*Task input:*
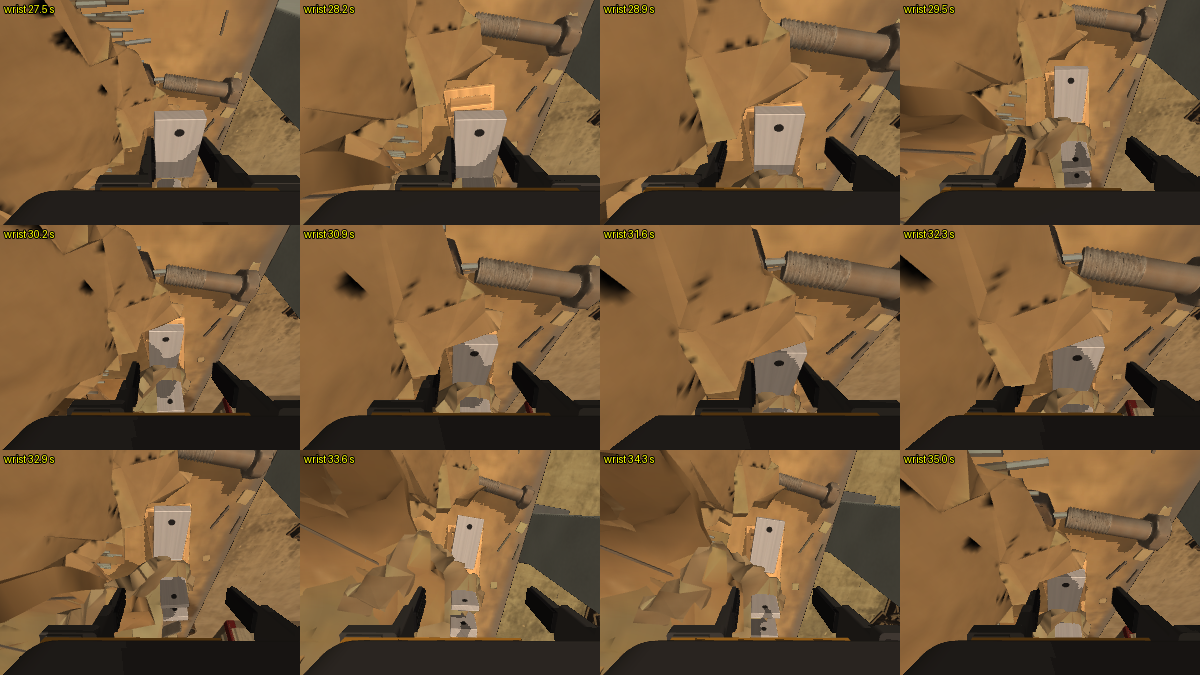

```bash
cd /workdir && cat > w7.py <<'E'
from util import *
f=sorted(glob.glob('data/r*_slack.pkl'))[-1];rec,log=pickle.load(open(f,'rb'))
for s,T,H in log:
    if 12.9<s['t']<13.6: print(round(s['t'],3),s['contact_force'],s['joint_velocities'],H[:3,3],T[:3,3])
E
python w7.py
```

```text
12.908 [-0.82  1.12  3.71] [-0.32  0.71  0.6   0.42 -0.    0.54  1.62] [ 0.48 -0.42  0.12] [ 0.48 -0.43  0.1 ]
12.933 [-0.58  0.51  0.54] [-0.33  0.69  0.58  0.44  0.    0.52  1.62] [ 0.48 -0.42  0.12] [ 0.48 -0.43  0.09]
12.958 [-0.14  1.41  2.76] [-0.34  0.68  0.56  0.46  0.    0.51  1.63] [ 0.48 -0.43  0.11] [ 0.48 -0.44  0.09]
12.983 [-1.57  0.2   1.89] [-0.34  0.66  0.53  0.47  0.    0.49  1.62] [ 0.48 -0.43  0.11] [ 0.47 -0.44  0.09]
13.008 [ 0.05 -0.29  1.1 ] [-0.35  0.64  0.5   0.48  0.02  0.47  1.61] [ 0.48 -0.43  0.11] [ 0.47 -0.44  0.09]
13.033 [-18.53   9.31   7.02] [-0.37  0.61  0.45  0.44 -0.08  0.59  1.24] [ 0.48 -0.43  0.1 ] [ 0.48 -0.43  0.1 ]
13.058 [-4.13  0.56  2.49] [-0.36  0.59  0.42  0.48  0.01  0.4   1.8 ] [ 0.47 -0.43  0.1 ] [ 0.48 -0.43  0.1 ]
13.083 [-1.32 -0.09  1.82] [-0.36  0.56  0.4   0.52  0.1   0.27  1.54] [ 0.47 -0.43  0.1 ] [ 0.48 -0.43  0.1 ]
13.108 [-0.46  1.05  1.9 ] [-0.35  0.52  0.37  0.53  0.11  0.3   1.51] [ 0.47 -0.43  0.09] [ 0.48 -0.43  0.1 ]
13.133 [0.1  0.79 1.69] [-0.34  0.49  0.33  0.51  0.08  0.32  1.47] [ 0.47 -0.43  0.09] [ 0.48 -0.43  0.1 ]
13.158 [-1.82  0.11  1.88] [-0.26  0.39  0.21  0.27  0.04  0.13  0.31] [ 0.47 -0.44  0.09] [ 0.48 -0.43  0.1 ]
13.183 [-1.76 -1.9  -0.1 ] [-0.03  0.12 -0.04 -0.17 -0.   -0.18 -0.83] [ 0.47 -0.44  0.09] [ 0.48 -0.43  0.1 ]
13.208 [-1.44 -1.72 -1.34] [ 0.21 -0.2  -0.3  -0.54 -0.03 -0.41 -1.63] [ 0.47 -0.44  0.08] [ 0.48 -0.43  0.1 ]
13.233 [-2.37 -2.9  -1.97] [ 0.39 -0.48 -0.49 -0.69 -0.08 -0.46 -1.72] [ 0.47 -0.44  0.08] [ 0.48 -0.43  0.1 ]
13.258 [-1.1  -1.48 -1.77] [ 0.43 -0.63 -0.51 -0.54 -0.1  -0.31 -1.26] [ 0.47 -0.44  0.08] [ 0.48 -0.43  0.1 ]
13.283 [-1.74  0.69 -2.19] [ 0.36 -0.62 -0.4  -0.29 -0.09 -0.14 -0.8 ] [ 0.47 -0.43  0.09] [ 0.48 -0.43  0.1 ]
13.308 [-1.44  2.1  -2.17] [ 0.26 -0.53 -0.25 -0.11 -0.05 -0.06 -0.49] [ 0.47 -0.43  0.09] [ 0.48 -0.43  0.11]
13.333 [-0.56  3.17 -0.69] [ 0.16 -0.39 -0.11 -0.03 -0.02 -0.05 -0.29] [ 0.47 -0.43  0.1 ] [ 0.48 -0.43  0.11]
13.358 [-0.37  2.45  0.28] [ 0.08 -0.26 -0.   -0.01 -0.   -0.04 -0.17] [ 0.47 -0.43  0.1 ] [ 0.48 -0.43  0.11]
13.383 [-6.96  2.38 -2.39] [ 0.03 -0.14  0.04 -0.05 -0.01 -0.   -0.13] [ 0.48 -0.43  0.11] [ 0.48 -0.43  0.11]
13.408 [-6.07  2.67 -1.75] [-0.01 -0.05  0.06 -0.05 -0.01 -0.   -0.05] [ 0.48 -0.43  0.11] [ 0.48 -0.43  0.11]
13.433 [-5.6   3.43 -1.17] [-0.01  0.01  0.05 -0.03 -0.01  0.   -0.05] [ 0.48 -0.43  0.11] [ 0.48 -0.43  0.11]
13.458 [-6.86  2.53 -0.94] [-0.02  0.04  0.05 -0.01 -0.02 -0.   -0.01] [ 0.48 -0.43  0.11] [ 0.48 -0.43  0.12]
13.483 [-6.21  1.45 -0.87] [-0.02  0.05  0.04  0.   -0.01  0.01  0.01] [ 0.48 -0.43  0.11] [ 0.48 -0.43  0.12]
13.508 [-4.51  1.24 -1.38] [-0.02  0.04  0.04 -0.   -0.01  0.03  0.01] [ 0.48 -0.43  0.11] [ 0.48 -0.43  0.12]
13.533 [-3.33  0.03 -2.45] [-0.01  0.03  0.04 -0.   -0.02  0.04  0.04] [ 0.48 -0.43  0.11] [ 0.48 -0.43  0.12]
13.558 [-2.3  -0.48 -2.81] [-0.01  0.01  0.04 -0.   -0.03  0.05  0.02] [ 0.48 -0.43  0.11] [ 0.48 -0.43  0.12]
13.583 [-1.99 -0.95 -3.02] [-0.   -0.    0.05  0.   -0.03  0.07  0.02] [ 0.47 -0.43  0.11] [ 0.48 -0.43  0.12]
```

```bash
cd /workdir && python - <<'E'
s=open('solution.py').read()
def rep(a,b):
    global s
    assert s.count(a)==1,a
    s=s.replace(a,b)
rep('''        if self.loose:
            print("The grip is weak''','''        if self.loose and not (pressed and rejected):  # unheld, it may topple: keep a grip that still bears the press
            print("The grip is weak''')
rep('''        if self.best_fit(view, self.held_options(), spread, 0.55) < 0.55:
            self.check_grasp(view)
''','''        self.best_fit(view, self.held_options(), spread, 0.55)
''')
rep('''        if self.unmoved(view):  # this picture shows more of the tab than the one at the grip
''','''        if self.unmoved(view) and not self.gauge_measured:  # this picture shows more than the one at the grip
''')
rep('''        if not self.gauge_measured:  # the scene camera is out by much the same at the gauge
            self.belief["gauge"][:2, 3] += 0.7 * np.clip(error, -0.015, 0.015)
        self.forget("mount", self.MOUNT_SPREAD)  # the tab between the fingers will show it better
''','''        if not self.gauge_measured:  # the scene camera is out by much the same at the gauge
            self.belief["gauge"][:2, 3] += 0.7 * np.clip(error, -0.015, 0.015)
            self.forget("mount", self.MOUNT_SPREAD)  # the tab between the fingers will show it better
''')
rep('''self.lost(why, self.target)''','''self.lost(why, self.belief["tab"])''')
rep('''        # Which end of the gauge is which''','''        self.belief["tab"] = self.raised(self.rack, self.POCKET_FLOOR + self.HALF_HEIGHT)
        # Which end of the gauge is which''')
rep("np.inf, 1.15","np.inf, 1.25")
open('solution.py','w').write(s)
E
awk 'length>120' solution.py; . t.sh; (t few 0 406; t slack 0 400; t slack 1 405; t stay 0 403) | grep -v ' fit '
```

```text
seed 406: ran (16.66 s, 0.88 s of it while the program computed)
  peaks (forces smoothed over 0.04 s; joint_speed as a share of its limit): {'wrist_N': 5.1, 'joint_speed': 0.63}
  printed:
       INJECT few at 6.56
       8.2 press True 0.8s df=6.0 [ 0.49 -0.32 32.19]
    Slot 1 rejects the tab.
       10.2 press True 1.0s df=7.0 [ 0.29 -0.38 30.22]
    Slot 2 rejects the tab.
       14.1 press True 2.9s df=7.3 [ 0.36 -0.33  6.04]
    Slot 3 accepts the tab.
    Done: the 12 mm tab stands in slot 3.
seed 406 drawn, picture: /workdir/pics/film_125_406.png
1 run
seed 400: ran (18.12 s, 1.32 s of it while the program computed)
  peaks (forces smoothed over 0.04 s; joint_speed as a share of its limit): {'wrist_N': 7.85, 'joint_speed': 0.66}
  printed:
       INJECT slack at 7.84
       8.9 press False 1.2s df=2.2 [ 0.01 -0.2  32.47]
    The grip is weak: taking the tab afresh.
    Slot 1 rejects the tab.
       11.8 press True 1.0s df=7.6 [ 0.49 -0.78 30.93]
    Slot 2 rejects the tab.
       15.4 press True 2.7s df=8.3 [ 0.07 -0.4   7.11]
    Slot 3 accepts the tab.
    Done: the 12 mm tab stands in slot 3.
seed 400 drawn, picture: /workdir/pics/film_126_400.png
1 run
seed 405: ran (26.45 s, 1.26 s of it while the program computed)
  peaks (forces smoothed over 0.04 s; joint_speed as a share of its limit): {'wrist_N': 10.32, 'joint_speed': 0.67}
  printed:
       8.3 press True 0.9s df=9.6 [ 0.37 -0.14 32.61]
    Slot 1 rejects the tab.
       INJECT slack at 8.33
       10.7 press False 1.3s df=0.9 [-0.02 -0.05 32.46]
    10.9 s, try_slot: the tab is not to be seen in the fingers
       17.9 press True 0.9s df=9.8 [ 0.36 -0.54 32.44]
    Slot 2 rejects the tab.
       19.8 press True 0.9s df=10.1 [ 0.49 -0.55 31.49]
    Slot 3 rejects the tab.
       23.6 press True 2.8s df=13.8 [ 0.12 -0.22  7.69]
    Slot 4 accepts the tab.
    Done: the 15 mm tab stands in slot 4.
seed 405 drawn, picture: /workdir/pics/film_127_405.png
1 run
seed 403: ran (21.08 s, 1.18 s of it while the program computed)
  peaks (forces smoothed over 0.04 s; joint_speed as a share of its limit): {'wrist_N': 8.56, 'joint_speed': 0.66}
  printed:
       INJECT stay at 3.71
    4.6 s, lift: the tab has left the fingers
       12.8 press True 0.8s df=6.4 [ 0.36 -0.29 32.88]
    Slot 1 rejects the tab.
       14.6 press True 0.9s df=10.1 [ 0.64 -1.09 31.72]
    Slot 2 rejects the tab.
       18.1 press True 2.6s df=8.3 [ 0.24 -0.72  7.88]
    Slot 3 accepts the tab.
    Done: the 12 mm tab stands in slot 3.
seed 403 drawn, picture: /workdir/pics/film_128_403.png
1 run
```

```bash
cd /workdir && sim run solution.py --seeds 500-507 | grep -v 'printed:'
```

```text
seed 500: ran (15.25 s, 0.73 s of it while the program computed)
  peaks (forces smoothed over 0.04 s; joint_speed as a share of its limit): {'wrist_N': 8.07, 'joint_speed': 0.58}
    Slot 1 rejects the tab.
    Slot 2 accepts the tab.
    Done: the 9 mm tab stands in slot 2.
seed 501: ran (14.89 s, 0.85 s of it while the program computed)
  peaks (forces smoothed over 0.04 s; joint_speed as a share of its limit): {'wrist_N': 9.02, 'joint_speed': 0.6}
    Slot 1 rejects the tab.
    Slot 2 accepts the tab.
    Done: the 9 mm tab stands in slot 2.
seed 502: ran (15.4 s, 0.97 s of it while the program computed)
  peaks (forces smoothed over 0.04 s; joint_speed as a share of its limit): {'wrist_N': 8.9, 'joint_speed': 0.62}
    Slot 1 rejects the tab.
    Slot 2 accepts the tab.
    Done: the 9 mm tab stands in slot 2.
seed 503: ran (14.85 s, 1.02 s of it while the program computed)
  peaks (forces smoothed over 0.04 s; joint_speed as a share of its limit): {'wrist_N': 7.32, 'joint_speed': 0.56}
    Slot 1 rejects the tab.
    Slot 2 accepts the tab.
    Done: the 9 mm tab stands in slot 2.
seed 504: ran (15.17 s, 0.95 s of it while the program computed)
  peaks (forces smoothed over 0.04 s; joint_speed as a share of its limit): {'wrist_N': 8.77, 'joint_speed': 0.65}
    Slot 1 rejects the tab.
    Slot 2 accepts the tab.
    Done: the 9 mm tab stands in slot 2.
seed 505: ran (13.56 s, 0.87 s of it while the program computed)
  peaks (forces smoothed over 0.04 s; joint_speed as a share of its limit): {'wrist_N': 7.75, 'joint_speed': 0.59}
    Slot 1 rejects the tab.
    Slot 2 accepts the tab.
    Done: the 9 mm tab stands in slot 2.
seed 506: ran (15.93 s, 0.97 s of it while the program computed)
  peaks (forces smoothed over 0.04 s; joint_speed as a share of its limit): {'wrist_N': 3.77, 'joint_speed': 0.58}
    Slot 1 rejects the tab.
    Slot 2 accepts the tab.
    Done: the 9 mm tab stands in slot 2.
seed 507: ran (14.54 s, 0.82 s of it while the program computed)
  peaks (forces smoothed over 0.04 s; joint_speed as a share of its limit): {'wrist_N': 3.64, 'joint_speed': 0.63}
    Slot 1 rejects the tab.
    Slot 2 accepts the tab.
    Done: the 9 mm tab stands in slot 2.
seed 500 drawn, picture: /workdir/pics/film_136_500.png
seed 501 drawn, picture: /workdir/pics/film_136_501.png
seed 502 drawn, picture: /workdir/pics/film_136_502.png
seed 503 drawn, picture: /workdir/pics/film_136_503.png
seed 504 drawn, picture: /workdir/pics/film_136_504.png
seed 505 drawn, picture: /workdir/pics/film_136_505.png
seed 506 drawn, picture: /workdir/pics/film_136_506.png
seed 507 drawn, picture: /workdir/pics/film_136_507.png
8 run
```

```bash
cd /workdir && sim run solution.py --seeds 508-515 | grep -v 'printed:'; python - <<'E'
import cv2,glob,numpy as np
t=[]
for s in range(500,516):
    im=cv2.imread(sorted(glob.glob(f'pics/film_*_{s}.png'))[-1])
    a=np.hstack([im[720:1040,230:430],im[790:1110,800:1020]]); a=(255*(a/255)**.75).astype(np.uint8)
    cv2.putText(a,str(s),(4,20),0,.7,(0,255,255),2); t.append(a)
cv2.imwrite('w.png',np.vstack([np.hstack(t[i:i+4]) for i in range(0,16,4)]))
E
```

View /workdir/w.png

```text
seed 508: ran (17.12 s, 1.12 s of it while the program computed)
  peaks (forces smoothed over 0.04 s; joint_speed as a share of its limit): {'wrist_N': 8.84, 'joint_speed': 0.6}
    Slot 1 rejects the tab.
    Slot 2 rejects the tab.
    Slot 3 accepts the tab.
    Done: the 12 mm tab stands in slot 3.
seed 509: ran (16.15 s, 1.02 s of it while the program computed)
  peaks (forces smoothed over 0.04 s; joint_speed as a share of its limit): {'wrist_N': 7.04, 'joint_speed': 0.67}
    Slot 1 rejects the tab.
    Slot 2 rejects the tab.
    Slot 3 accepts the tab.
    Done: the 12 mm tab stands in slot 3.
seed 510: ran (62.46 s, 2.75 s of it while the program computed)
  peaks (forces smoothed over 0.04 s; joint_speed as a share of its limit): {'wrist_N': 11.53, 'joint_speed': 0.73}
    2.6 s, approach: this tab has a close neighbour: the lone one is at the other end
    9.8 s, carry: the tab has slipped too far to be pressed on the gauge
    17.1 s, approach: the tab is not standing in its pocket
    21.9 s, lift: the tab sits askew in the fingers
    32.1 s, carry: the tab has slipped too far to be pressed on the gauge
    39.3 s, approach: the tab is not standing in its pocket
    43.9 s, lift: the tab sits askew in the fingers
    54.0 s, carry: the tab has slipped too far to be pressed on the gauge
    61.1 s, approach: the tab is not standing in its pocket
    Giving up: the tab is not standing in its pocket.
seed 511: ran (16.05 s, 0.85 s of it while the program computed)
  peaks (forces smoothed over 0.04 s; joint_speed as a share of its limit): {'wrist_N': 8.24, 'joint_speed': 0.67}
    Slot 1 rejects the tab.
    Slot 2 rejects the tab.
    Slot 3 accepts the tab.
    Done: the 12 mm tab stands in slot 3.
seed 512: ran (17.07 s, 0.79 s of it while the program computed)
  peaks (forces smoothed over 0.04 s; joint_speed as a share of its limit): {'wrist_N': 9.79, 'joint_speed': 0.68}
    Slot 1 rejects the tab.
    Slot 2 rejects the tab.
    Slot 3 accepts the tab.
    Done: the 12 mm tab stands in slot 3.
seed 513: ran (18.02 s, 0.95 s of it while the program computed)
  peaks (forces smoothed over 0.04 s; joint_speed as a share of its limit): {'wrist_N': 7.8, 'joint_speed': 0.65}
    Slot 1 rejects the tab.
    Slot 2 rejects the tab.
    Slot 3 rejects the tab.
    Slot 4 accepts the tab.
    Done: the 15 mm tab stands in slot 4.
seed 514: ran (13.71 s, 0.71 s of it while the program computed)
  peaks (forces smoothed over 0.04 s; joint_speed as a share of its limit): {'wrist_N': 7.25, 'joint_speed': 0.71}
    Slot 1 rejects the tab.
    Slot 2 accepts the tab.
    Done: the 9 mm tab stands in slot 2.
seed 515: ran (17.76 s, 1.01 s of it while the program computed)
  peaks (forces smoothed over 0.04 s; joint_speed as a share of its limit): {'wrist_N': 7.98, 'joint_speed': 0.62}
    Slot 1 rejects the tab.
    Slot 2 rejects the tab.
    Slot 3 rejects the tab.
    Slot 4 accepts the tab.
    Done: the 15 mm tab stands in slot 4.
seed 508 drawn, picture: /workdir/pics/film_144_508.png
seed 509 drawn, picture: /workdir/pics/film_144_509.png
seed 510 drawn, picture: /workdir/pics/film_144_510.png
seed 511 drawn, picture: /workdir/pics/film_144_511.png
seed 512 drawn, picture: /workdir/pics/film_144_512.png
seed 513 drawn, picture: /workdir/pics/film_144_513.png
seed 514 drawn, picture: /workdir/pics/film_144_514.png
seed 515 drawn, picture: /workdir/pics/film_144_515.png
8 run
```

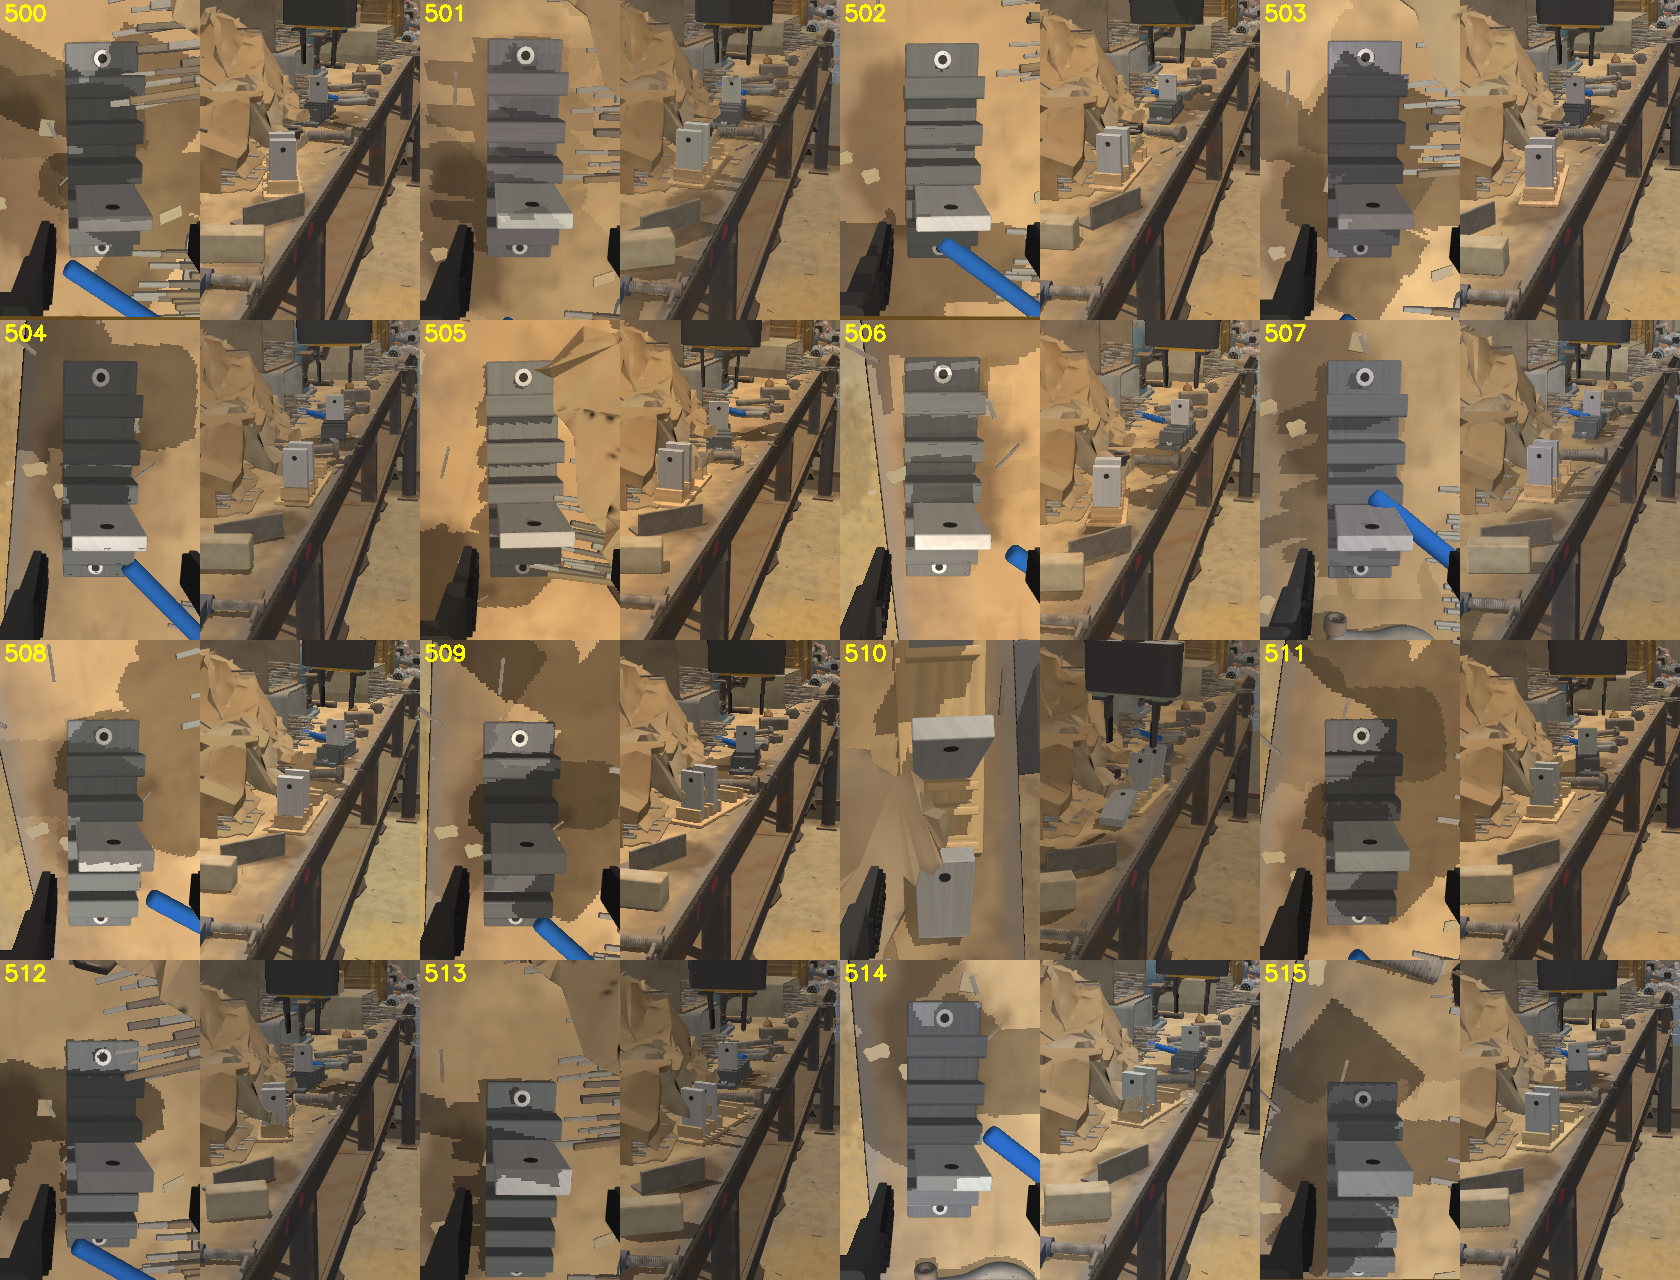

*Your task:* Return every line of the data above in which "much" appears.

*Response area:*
rep('''        if not self.gauge_measured:  # the scene camera is out by much the same at the gauge
''','''        if not self.gauge_measured:  # the scene camera is out by much the same at the gauge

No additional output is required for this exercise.